A Deeper Look: Praying for Columbia County



Columbia County Courthouse

How beautiful upon the mountains are the feet of him who brings good news, Who proclaims peace, Who brings glad tidings of good things, Who proclaims salvation, Who says to Zion, “Your God reigns!”
Isaiah 52:7

To give more context to the counties we explore, I have been attempting to divide the state into regions. What a challenge! Some divisions are obvious, like the east and west side of the Cascade Mountains, and the three-county Metro area, but sometimes the lines are fuzzy. The North Coast region is made up of Clatsop, Tillamook and sometimes Lincoln Counties, depending on your source of information. One state agency includes Columbia as well. While it doesn’t border the Pacific Ocean, it, along with Clatsop County, make that little bulge in the Northwest corner of the state.  

Bordered on the south by Clackamas and Multnomah, it is close enough to the Metro area that some communities, notably St. Helens, are bedroom communities for Portland. Its north and eastern edge is the Columbia River with Clatsop to the west. It is a hemmed-in county - by the coast range to the west, the Columbia River to the north and east, and the metropolis of Portland to the south. Technically Columbia County is considered part of the Portland/Vancouver Metro area, although the area’s economy is heavily timber, agriculture, tourism, and river transportation.

Columbia County highlighted


One thing that unites all counties included in the North Coast region is a history of isolation. For several years after pioneers settled in the area along the coast and the upper Columbia River (after the best farmland in the Willamette Valley was taken), the only way to connect with the Willamette Valley and the outside world was by boat (river or ocean-going) or overland on rough trails. Eventually, in the early twentieth century, roads such as Highway 101 going south and the Salmon River Highway going east, created easier ways to travel. The entire region is rural and with less income than most of the state.

In the early 1920’s the Jensen family helped establish the First Lutheran Church in St. Helen’s. This is still a thriving church. Mr. Jensen, the father, had been born in Denmark and was a longshoreman. With so much of the county border being the Columbia River, longshoremen were in demand.

\An interesting bit of history is that the longshoremen of Columbia County joined those of the Portland docks in the West Coast Waterfront Strike, which nearly shut down the shipping industry for 82 days in 1934. It was said to be the most devastating work stoppage in Oregon history, stopping commerce and laying off 50,000 workers. And this was during the Great Depression. It ended when the union got some concessions including shorter hours and better pay for their members.
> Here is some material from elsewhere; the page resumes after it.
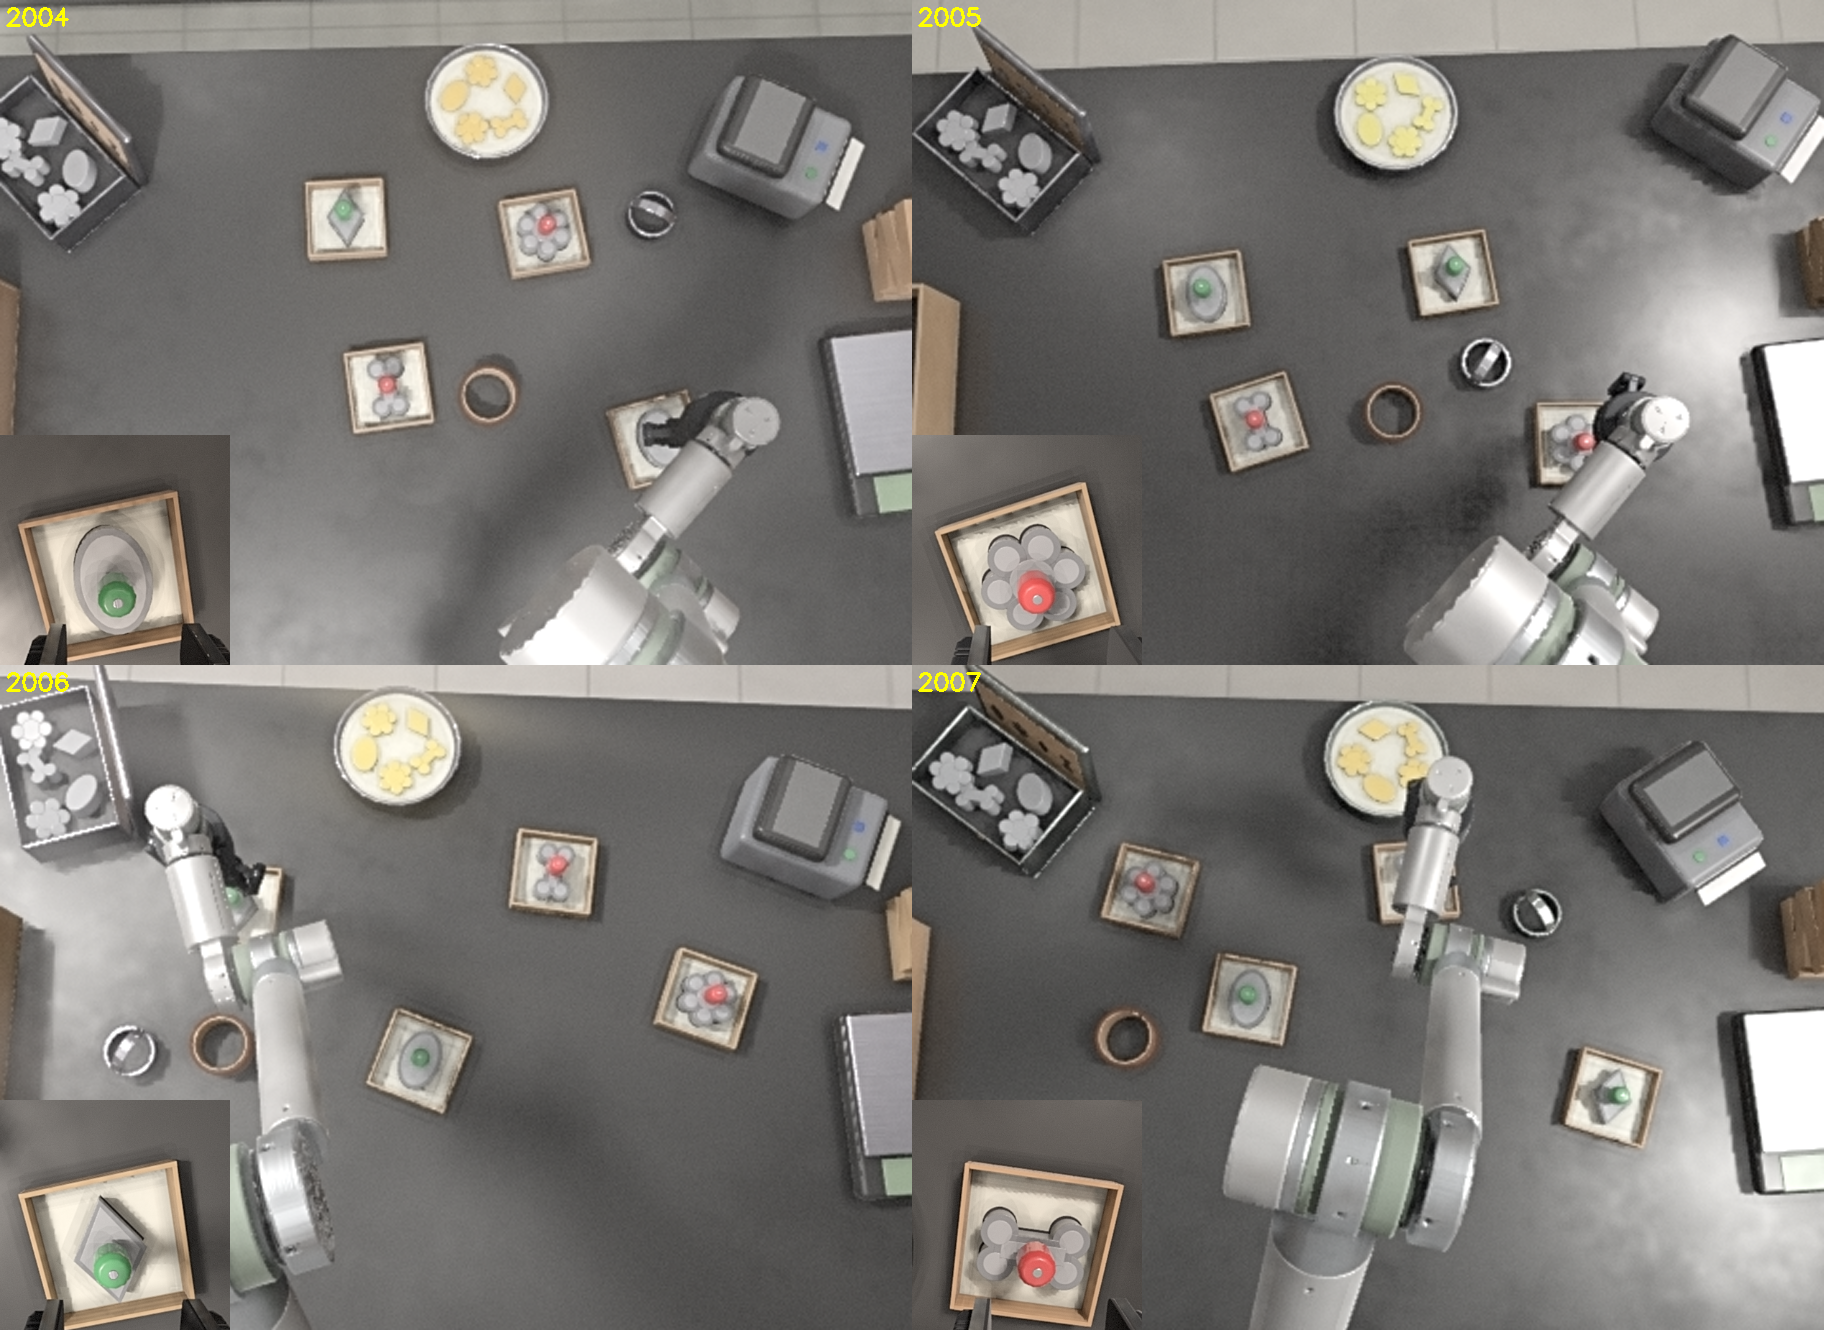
In 1927, just a few years after the Lutheran Church was established, a three-week tent meeting revival resulted in the St. Helens Christian Church being established with nearly 80 members to start.

The Columbia County Sheriff’s Office, like Washington County’s, is a long-established one and they also include Joe Meek in their ancestry as he was the first Sheriff of Oregon.

 Sheriff Brian Pixley is the 33rd sheriff of the County.

Thomas Jefferson once called the office of Sheriff the most important elected office in the county.  No matter who actually sits in the office at any given time, this is a constitutional office with a wide variety of duties and authorities and a tremendous potential for defending the liberties of the people with broad powers. Those powers include the power to arrest, commit to prison, serve as the ministerial officer of the courts, and to carry out its directives, including relieving people of property upon court order and their personal liberties upon probable cause.   As an elected official, the sheriff has always had tremendous authority and responsibility for protecting the rights of all. Columbia County Oregon Sheriff - CCSO History

Financial issues have plagued the sheriff’s office in recent years, but they have managed to keep things going.

The county is governed by a three-member commission. They are elected for four-year terms. Currently the commissioners are Casey Garrett, Henry Heimuller, and Margaret Magruder.

How do we pray for Columbia County?

I will make them and the places all around My hill a blessing; and I will cause showers to come down in their season, and there shall be showers of blessing. Ezekiel 34:26.

Pray any spirit of isolation or rejection be removed from the entire region.

Pray for economic increase and prosperity.

Pray for the County Sheriff and the Commissioners.

Pray revival will come again to the town of St. Helens and surrounding areas – that the old wells of past revivals will be opened.